It will be interesting to see how this changes once the new National Policy Statement on Urban Development comes into effect. Though one worrying sign is that the council are already shaping up to try and water it down by only using very small walking distances and other tools. This feels like the council planners are already cowering to the opponents of change and while one part of council uses 1500m for the figures above, another part of council are trying to use a completely different figure.

Back to building consents, another positive sign is we’re still seeing new schemes being announced. For example last week was this interesting and positive development planned for the former church site on Esmonde Rd and will have 231 apartments.
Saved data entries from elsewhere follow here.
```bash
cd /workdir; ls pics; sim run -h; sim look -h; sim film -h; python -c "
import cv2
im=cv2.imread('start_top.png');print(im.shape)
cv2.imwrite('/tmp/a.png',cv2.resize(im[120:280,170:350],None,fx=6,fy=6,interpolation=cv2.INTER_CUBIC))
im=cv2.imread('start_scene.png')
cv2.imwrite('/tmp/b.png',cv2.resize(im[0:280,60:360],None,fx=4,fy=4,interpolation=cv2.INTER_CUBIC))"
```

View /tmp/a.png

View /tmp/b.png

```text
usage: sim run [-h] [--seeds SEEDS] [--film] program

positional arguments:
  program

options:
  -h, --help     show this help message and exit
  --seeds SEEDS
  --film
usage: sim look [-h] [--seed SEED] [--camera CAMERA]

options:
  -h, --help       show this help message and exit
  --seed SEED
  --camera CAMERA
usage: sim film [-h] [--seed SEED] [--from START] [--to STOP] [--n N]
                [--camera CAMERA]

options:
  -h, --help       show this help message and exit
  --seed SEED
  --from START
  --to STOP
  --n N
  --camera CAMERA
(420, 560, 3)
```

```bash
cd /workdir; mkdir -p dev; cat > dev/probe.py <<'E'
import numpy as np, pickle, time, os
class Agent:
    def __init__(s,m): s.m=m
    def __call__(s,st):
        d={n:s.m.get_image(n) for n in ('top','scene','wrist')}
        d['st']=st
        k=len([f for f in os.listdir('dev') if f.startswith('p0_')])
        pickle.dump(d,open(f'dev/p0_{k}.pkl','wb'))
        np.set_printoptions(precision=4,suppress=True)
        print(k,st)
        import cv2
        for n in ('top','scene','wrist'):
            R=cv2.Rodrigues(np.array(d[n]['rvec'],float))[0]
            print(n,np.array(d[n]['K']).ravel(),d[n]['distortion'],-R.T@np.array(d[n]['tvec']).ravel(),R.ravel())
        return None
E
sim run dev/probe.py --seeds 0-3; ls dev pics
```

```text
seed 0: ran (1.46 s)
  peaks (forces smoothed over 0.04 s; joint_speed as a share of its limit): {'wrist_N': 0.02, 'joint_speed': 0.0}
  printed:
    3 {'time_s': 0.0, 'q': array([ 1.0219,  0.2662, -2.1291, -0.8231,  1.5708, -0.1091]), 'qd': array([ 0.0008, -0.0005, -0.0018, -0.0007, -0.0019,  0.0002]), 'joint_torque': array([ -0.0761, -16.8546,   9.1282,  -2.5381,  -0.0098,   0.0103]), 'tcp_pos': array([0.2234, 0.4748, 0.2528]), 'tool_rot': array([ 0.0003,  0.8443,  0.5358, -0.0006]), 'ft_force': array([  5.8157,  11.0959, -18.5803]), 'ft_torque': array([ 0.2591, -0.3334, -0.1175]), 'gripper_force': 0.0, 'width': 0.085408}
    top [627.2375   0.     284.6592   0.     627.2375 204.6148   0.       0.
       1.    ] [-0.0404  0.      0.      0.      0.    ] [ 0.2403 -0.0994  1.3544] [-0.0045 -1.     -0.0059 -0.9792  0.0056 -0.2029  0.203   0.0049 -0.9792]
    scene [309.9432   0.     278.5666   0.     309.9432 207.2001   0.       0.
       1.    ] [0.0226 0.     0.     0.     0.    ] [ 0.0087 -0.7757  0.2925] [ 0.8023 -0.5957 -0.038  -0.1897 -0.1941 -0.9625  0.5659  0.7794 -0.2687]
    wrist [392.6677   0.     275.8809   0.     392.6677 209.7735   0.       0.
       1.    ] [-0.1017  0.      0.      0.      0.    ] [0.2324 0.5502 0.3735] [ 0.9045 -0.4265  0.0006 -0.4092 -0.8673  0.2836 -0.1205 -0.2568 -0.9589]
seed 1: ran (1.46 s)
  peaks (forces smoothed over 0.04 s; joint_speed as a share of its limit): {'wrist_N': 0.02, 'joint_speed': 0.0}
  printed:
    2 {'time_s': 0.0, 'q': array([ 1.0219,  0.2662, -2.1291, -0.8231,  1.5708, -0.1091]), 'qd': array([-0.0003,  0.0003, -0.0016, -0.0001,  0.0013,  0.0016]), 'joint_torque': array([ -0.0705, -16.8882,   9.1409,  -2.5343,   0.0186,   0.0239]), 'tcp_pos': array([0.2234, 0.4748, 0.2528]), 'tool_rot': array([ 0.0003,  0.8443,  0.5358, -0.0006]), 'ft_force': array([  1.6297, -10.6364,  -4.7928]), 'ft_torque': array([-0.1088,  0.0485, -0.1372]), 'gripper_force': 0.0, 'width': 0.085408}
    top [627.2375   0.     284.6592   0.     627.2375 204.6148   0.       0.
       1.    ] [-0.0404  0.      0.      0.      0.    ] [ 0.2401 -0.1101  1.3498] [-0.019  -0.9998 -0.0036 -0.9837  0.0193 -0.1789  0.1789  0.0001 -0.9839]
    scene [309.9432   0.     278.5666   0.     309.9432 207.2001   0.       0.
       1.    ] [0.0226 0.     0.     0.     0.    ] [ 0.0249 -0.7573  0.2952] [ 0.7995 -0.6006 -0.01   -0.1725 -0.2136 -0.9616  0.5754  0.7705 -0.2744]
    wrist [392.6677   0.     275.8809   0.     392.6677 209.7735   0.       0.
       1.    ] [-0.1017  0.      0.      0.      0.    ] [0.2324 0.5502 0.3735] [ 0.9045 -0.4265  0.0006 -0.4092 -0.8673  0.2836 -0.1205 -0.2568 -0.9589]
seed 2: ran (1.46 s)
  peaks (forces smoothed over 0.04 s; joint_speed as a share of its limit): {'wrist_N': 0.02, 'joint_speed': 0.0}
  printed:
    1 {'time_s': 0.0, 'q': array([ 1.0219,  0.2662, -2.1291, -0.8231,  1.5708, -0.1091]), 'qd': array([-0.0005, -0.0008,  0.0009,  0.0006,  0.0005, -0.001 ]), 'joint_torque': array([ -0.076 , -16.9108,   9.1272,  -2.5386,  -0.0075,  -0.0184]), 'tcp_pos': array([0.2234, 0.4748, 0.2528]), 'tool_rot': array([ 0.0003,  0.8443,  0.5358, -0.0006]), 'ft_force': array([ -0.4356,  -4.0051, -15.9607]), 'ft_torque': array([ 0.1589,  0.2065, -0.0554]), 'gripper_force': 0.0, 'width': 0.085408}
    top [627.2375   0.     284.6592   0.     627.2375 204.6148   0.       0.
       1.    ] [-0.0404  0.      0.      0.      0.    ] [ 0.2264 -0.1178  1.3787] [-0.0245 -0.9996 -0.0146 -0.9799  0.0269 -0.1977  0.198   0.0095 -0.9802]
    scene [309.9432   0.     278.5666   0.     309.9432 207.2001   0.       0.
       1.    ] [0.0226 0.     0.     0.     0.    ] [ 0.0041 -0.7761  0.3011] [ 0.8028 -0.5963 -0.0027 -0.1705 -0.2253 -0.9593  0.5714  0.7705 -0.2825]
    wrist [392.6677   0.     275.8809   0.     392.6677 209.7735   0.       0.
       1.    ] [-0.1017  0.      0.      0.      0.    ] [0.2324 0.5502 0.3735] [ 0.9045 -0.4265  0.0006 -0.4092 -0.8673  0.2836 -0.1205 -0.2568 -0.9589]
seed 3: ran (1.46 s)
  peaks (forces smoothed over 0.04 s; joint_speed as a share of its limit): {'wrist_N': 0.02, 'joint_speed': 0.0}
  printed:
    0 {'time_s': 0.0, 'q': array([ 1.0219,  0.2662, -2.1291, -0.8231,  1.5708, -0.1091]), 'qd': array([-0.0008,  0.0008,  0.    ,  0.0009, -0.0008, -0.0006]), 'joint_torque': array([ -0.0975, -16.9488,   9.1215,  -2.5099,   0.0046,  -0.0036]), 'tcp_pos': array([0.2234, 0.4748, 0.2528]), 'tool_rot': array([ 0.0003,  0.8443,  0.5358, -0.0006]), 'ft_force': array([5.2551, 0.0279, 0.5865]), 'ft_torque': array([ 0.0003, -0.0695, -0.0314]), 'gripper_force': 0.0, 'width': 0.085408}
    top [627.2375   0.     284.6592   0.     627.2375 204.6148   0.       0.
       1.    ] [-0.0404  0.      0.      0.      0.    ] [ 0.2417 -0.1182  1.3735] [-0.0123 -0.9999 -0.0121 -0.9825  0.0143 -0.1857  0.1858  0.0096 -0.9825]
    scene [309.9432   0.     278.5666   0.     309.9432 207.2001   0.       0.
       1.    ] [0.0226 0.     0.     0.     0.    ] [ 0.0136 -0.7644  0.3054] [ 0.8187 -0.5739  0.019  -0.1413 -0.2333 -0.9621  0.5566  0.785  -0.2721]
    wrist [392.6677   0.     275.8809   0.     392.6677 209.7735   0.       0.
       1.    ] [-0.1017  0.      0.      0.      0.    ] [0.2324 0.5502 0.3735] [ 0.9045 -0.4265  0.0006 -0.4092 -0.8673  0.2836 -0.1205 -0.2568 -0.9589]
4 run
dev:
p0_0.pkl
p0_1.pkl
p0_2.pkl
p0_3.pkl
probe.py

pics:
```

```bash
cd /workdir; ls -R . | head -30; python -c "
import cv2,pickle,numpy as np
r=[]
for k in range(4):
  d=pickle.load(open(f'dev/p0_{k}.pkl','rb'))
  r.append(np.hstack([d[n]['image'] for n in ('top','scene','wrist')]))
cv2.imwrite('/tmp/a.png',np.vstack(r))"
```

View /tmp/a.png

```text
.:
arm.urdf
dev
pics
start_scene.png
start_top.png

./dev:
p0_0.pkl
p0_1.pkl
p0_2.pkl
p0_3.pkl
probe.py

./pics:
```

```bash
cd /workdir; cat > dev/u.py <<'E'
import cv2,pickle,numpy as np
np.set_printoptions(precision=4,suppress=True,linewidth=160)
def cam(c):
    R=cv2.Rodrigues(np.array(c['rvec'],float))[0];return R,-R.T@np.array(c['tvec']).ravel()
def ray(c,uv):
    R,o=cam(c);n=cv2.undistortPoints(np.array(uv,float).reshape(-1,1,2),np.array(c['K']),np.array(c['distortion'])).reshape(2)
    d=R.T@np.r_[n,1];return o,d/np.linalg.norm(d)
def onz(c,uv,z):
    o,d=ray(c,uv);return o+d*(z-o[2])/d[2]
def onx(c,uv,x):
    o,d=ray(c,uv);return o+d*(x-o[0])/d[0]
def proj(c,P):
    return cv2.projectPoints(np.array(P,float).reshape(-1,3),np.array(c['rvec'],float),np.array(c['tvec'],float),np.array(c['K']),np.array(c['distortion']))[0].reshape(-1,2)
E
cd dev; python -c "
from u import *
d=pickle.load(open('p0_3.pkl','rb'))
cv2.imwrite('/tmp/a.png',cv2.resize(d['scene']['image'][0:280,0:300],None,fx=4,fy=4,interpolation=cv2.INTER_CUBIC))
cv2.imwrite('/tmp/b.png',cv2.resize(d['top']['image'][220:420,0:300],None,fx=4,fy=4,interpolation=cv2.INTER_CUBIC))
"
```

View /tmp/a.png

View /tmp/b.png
The site is right on the 82 frequent route with a very quick trip to town thanks to the bus lanes on Esmonde Rd and the motorway. It is also not too far from the Akoranga Busway station. Soon it will also be not far the Northern Path which will include Skypath and there are also already local board plans for a pedestrian/cycle bridge from the site over to Francis St to enable other connections down the Devonport Peninsula. I also understand the developers plan to limit parking but make use of car share scheme.


Density and diversity

Stats NZ has released some neat maps combining density and ethnic diversity.

Stats NZ has developed a series of interactive maps, focusing on two aspects of 2018 Census data – population density and ethnic diversity.

These maps can help answer questions about the population density of New Zealand’s suburbs, towns and cities, as well as the ethnic diversity within these places. They help us see where ethnic populations are living closer together, forming their own communities (lower ethnic diversity), and where many different ethnic groups are living together, to create higher ethnic diversity.

We have presented the data at the statistical area 1 (SA1) level, using publicly available, confidentialised data. SA1 is the smallest geographic area that population data from the 2018 Census data is available for publicly.

Below is Auckland’s urban area highlighting that while Auckland is diverse, especially compared to the rest of the country, there are some very distinct pockets of ethnicity throughout the region. Click through to here for an interactive version.


Another funding shortfall

With fewer people travelling, Stuff reports there’s also less fuel tax coming in to pay for the projects it was designed to cover.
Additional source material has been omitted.